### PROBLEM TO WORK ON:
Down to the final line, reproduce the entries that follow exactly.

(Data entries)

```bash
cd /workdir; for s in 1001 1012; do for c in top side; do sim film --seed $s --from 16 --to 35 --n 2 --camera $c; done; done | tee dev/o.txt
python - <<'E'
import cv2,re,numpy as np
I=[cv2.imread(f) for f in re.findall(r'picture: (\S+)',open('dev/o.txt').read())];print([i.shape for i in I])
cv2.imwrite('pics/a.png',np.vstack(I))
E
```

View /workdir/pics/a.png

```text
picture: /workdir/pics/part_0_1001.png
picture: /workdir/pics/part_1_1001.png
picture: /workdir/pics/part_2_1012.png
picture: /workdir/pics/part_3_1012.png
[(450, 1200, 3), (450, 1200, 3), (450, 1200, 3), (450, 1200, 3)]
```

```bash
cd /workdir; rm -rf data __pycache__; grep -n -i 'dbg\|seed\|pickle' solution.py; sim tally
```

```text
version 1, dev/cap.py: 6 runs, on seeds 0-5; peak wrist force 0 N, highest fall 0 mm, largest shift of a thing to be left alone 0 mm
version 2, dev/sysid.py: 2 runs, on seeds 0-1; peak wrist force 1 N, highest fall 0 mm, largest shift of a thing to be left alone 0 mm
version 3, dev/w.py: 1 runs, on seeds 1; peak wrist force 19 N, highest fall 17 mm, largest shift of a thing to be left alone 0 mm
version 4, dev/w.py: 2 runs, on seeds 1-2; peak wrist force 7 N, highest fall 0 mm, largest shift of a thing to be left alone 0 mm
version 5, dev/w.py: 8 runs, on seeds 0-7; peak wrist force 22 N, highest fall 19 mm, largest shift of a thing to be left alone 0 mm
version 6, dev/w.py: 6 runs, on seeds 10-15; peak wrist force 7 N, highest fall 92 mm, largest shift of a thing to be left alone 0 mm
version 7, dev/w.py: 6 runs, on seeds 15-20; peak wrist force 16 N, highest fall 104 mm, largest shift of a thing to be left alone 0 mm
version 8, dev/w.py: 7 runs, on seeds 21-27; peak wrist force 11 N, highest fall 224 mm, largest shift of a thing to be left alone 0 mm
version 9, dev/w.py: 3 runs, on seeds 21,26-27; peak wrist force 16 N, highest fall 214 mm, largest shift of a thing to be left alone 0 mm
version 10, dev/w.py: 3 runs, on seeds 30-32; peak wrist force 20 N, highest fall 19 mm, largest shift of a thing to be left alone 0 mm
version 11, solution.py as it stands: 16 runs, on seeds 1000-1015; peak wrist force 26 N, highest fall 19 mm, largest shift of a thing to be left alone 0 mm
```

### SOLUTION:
```bash
cd /workdir; for s in 1001 1012; do for c in top side; do sim film --seed $s --from 16 --to 35 --n 2 --camera $c; done; done | tee dev/o.txt
python - <<'E'
import cv2,re,numpy as np
I=[cv2.imread(f) for f in re.findall(r'picture: (\S+)',open('dev/o.txt').read())];print([i.shape for i in I])
cv2.imwrite('pics/a.png',np.vstack(I))
E
```

View /workdir/pics/a.png

```text
picture: /workdir/pics/part_0_1001.png
picture: /workdir/pics/part_1_1001.png
picture: /workdir/pics/part_2_1012.png
picture: /workdir/pics/part_3_1012.png
[(450, 1200, 3), (450, 1200, 3), (450, 1200, 3), (450, 1200, 3)]
```

```bash
cd /workdir; rm -rf data __pycache__; grep -n -i 'dbg\|seed\|pickle' solution.py; sim tally
```

```text
version 1, dev/cap.py: 6 runs, on seeds 0-5; peak wrist force 0 N, highest fall 0 mm, largest shift of a thing to be left alone 0 mm
version 2, dev/sysid.py: 2 runs, on seeds 0-1; peak wrist force 1 N, highest fall 0 mm, largest shift of a thing to be left alone 0 mm
version 3, dev/w.py: 1 runs, on seeds 1; peak wrist force 19 N, highest fall 17 mm, largest shift of a thing to be left alone 0 mm
version 4, dev/w.py: 2 runs, on seeds 1-2; peak wrist force 7 N, highest fall 0 mm, largest shift of a thing to be left alone 0 mm
version 5, dev/w.py: 8 runs, on seeds 0-7; peak wrist force 22 N, highest fall 19 mm, largest shift of a thing to be left alone 0 mm
version 6, dev/w.py: 6 runs, on seeds 10-15; peak wrist force 7 N, highest fall 92 mm, largest shift of a thing to be left alone 0 mm
version 7, dev/w.py: 6 runs, on seeds 15-20; peak wrist force 16 N, highest fall 104 mm, largest shift of a thing to be left alone 0 mm
version 8, dev/w.py: 7 runs, on seeds 21-27; peak wrist force 11 N, highest fall 224 mm, largest shift of a thing to be left alone 0 mm
version 9, dev/w.py: 3 runs, on seeds 21,26-27; peak wrist force 16 N, highest fall 214 mm, largest shift of a thing to be left alone 0 mm
version 10, dev/w.py: 3 runs, on seeds 30-32; peak wrist force 20 N, highest fall 19 mm, largest shift of a thing to be left alone 0 mm
version 11, solution.py as it stands: 16 runs, on seeds 1000-1015; peak wrist force 26 N, highest fall 19 mm, largest shift of a thing to be left alone 0 mm
```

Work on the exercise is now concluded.